Preprint on filtering genetic variants in cancer

By | September 13, 2017

Our recent work with Erik Knudsen on variant calling in tumors is now on bioRxiv. The paper introduces a new approach for analyzing genetic variants called from next-gen sequencing of tumors. A key challenge in such sequencing is spurious variants calls, particularly when sequencing tumors that have been xenografted into mice. We introduce and characterize a simple BLAST-based algorithm for removing spurious calls caused by mouse contamination or paralogs in the genome. This algorithm is as effective as much more computationally or bioinformatically intense approaches. Our testing also revealed biases that may be introduced by commonly used variant callers, an important caution for the community. Congratulations Brian!

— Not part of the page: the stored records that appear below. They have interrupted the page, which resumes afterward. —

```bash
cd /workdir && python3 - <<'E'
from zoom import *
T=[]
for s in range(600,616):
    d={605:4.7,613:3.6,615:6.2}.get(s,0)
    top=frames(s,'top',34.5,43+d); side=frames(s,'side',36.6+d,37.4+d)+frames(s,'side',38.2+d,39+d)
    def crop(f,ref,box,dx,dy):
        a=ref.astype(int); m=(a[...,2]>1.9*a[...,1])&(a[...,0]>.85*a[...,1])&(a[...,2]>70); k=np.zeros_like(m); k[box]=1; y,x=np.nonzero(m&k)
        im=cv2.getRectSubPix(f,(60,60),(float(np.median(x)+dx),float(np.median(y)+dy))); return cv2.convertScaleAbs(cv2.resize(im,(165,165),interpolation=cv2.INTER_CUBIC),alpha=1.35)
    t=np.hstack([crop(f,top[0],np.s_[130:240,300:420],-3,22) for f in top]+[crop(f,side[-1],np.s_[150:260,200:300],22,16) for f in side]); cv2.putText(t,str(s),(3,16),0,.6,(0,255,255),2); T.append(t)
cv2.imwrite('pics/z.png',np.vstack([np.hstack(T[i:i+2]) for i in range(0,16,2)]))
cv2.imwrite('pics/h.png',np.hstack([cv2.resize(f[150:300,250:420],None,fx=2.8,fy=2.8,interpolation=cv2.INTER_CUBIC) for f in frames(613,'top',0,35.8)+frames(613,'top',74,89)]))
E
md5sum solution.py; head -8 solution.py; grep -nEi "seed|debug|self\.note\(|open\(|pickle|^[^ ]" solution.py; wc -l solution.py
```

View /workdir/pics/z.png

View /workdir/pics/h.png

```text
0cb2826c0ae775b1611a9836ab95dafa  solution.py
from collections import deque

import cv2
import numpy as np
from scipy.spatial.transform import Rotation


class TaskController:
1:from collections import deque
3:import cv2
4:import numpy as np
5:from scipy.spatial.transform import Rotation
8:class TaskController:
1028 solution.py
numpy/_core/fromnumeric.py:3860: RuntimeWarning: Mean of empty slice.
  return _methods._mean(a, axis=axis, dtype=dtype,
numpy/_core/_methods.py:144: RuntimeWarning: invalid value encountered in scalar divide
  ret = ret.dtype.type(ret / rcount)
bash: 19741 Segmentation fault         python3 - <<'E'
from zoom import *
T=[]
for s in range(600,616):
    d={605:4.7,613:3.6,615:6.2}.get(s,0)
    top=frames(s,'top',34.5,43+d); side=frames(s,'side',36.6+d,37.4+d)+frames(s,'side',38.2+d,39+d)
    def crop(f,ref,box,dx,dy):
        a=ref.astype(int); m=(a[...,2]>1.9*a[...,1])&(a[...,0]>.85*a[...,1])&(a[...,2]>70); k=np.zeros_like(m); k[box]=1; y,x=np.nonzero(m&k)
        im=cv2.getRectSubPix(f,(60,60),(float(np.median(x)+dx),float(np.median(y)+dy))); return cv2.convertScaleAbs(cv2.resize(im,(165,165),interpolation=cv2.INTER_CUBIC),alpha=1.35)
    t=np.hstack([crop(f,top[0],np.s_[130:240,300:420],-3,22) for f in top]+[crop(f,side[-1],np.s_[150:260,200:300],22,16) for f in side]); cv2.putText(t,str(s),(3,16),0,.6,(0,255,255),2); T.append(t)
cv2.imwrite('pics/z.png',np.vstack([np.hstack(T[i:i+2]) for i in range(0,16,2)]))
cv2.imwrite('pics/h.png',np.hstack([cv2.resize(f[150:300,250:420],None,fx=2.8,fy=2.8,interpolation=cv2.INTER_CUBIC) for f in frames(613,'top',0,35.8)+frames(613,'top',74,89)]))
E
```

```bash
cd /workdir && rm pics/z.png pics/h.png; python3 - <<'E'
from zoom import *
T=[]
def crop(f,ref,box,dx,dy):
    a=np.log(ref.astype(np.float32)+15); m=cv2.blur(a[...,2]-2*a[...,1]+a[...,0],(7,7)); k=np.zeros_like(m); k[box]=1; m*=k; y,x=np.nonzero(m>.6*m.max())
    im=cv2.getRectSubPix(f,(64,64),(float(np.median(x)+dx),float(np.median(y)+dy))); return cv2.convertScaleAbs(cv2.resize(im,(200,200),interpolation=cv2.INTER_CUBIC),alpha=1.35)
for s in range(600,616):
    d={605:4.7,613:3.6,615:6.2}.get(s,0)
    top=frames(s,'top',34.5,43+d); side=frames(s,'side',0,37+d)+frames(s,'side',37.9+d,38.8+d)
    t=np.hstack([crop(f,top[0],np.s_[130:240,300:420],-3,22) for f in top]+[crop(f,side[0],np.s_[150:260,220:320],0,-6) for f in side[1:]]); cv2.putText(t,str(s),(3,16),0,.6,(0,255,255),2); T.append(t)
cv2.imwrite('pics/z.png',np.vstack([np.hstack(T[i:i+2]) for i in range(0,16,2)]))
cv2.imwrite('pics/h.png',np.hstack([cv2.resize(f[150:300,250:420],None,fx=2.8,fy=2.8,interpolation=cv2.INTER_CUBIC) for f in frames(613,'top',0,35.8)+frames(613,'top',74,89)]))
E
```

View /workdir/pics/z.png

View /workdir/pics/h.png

Paper on genetic adaptation in Siberians published

By | September 13, 2017

Our collaborative paper with Michael Hammer on polygenic adaptation in Siberians has been published in MBE. In the paper, we develop a comprehensive model of the join demographic history of Europeans, East Asians, and Siberians. We then use that model as a null model to scan for gene sets enriched in signatures of population-specific adaptation. Three of our hit gene sets are related to diet, particularly fat metabolism, consistent with adaptation to a fat-rich animal diet. Congratulations Benson! (Also thank you to co-author Ludmila Osipova for the accompanying photo.)

Tenured

By | May 1, 2017

Ryan is please to announce that he has been promoted to Associate Professor with tenure.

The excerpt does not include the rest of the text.